Rodney Stark has, more than any other sociologist, taken to task these reflexively reductive presumptions. He helped create a new movement within the sociology of religion, the central tenet of which is startling in its simplicity: It proposes that religious devotion may, in fact, be rational.
“Rational” refers here to rational-choice theory, which is less concerned with the content of faith than with the process through which people arrive at it. Thought culminating in faith, Stark argues, is no less logical than that culminating in atheism. In both cases, individuals weigh the costs and benefits of present action against the possibility of posthumous rewards or punishments. By recognizing these initial decisions as rational choices, Stark and his colleagues have been able to construct a theoretical model that explains the religious behavior of individuals, groups, and societies.
A fantastically prolific writer, Stark has teased out the implications of his project in a dozen books and scores of articles. He has used elements of the theory to explain everything from how Christianity prospered in the Roman Empire to why, contrary to expectation, it does not appear that a society’s increased wealth and education necessarily diminish its religiosity. The quality of his writing is not uniformly even–given the pace of his output, it could not possibly be–but his writing is entirely original, usually provocative, and always committed to exploring new avenues for research.
The Victory of Reason represents Stark’s latest essay in unpacking the implications of the rational-choice model of religion. The book assesses the contribution of Christianity to the rise of the West, and its conclusion is characteristically bold. “Christianity,” Stark asserts, “created Western Civilization.”
Stark attributes the triumph of the West to three principal accomplishments.
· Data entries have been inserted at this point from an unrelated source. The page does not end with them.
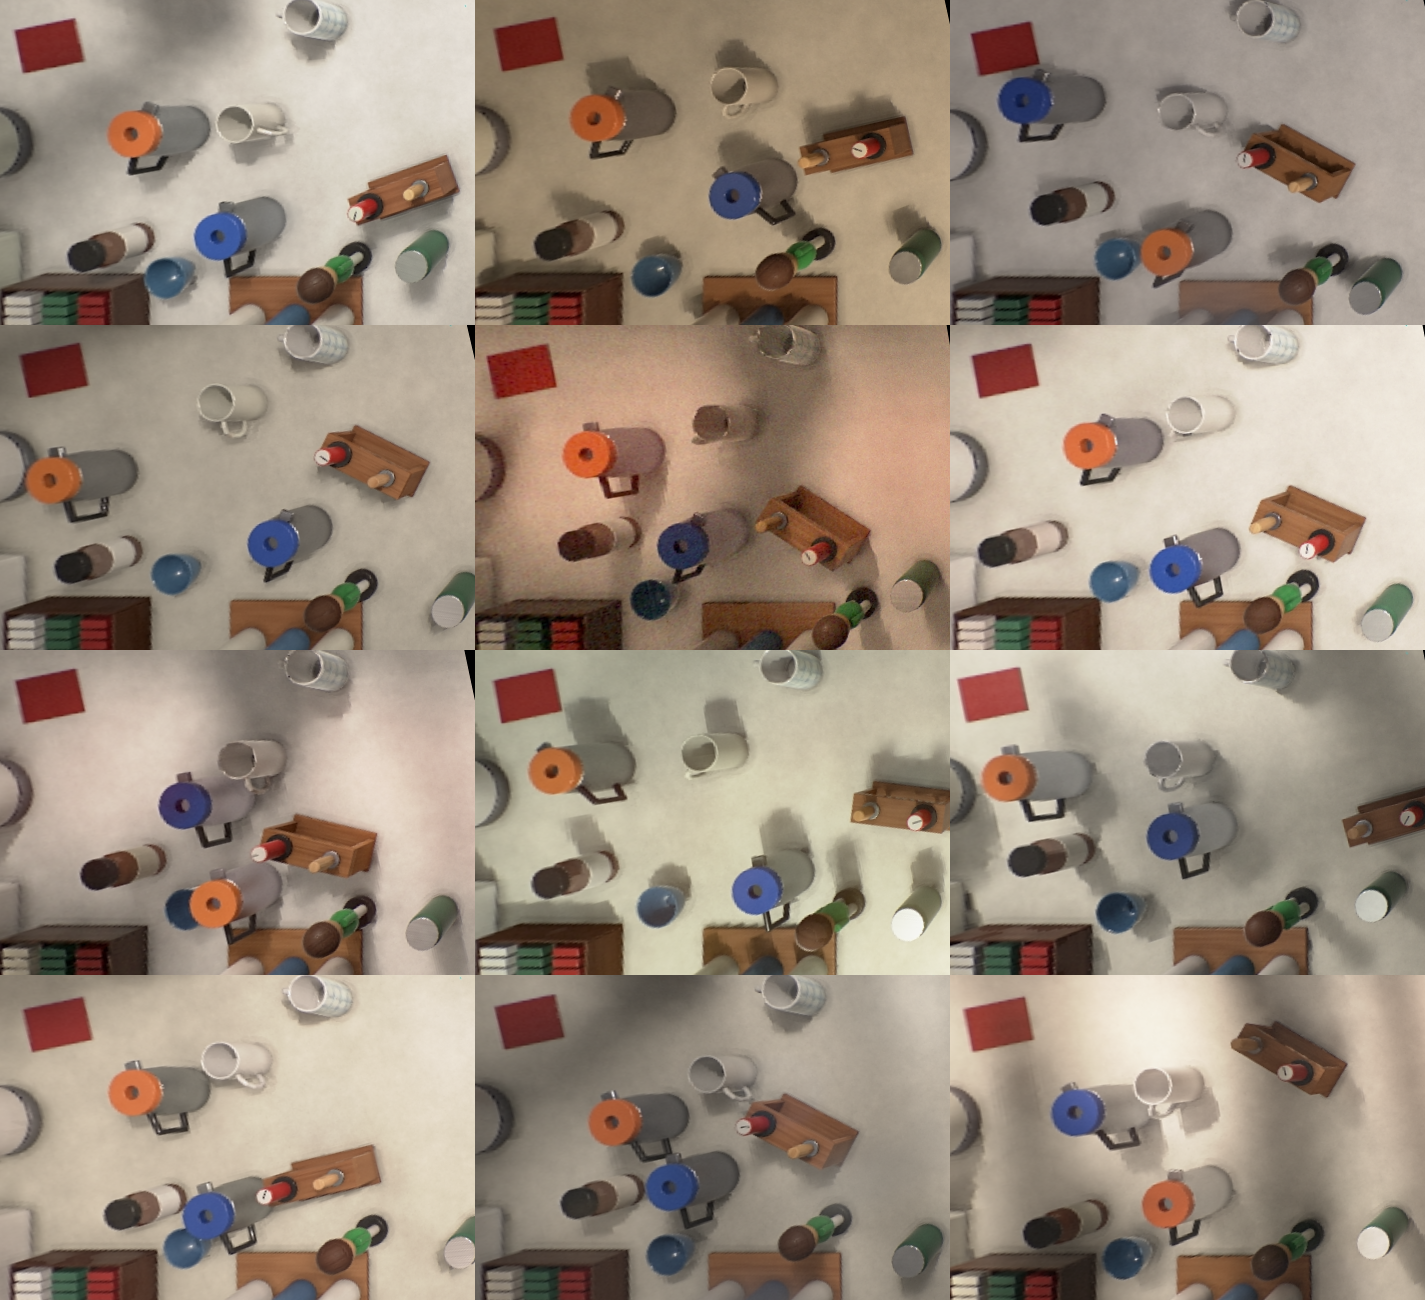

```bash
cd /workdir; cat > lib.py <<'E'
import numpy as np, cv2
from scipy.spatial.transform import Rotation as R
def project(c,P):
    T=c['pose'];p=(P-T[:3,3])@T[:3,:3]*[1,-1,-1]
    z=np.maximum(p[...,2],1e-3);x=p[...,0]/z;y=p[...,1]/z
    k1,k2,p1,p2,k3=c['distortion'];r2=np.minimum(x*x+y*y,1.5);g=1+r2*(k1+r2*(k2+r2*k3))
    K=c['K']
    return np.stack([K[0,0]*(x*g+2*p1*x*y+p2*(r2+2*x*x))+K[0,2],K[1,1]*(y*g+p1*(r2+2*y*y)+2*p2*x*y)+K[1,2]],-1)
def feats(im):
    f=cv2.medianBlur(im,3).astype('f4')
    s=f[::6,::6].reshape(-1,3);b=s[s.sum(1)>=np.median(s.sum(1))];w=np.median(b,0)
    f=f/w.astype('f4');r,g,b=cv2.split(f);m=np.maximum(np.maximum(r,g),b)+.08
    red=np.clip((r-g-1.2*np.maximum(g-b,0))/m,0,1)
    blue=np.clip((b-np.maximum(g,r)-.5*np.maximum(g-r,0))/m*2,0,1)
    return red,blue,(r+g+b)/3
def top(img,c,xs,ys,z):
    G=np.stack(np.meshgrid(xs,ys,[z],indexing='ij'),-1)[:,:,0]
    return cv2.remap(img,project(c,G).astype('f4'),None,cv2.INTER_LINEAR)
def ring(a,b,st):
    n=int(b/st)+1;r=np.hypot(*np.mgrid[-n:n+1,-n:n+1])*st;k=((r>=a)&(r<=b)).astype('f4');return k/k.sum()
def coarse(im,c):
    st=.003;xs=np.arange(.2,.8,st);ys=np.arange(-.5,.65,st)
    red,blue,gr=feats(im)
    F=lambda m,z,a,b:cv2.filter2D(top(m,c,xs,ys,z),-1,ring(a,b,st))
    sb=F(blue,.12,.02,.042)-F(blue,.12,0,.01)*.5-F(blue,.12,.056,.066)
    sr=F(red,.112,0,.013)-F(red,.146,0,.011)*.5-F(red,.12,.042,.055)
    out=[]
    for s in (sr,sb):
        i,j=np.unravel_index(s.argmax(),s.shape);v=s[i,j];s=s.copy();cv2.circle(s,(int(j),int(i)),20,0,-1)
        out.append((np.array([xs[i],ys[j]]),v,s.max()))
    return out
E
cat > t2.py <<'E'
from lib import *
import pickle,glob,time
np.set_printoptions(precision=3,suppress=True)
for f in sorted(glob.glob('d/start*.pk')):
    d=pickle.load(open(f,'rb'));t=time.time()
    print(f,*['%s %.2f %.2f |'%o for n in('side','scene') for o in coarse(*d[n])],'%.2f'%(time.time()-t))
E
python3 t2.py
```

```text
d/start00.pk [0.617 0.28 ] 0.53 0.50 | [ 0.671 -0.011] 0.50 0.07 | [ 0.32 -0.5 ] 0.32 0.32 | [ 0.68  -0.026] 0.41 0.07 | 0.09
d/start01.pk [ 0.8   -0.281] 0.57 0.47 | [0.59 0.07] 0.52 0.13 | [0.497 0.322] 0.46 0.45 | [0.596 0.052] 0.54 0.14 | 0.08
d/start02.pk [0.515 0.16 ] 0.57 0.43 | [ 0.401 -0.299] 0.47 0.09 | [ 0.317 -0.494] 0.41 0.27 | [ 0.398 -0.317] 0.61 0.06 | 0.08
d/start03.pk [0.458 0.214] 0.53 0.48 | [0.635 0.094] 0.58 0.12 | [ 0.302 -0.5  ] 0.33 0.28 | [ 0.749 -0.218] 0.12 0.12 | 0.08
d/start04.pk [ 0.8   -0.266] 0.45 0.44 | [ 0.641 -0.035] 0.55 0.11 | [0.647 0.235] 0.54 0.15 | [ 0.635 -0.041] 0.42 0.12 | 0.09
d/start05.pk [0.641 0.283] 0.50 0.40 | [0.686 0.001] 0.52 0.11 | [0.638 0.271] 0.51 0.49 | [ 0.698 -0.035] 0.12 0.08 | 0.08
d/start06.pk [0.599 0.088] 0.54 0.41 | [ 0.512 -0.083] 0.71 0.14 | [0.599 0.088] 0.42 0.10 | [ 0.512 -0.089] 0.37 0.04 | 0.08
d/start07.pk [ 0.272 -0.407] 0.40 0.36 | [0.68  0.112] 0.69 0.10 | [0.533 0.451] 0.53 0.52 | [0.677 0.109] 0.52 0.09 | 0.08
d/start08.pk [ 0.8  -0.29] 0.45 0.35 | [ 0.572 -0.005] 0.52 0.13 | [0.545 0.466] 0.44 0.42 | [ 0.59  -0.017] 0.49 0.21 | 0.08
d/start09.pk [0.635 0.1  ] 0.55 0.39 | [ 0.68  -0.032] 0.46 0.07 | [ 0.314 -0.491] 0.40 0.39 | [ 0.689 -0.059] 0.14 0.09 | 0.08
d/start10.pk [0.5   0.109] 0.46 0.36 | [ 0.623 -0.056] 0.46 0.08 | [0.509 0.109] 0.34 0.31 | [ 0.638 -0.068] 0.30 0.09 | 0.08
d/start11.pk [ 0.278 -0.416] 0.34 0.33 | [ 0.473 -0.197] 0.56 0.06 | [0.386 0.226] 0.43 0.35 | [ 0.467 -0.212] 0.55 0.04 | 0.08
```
The first was a feat of epistemology, with the development of the scientific method; the second, of politics, with the emergence of modern liberal democracy; the third, of economics, with the invention of large-scale capitalism. Each of these achievements, according to Stark, derived primarily from the formative influence of Christianity.
The foundational “victory of reason” belongs, appropriately enough, to epistemology. The scientific method emerged because of beliefs and habits that Christianity imprinted on the Western mind. Scientists, after all, assume that the universe is in some fundamental sense coherent, governed by immutable laws whose inner workings can be progressively discovered through the rigorous exercise of human intellect. Such rigor was moreover forged in the systematic study of theology, which over time conditioned Christian thinkers to subject received ideas to observation and experimentation–and the possibility of improvement. Exercising a similar gravitational pull over political philosophy was the Christian notion of the afterlife, especially its stress on the equality of souls before God. This deep-seated egalitarian principle gradually culminated in the concept of unalienable human rights, and found political expression in the institutions of liberal democracy.
Stark has previously written about how Christianity engendered science and democracy, so the bulk of The Victory of Reason intends to show how Christianity, more than any other factor, similarly sired capitalism. He recounts in considerable detail the evolution of humble business enterprises run by medieval monks into the thriving commercial city-states of Renaissance Italy. More suggestively, he traces these developments back to the so-called “Dark Ages.”
Along with a growing number of historians, Stark is inclined to view Late Antiquity as a period of remarkable commercial expansion and technical ingenuity. Measured against the Parthenon or the Coliseum, things like windmills, horseshoes, chimneys, water-wheels, stirrups, compasses, eyeglasses, swivel-point axles, and mechanical clocks may not seem particularly impressive. Nonetheless, such was the era’s humbler, but ultimately more consequential, scale of invention. The absence of large states may have invited external invasion, but it also spurred competition and fostered creativity, setting the stage for the global predominance that first became apparent in the 16th century.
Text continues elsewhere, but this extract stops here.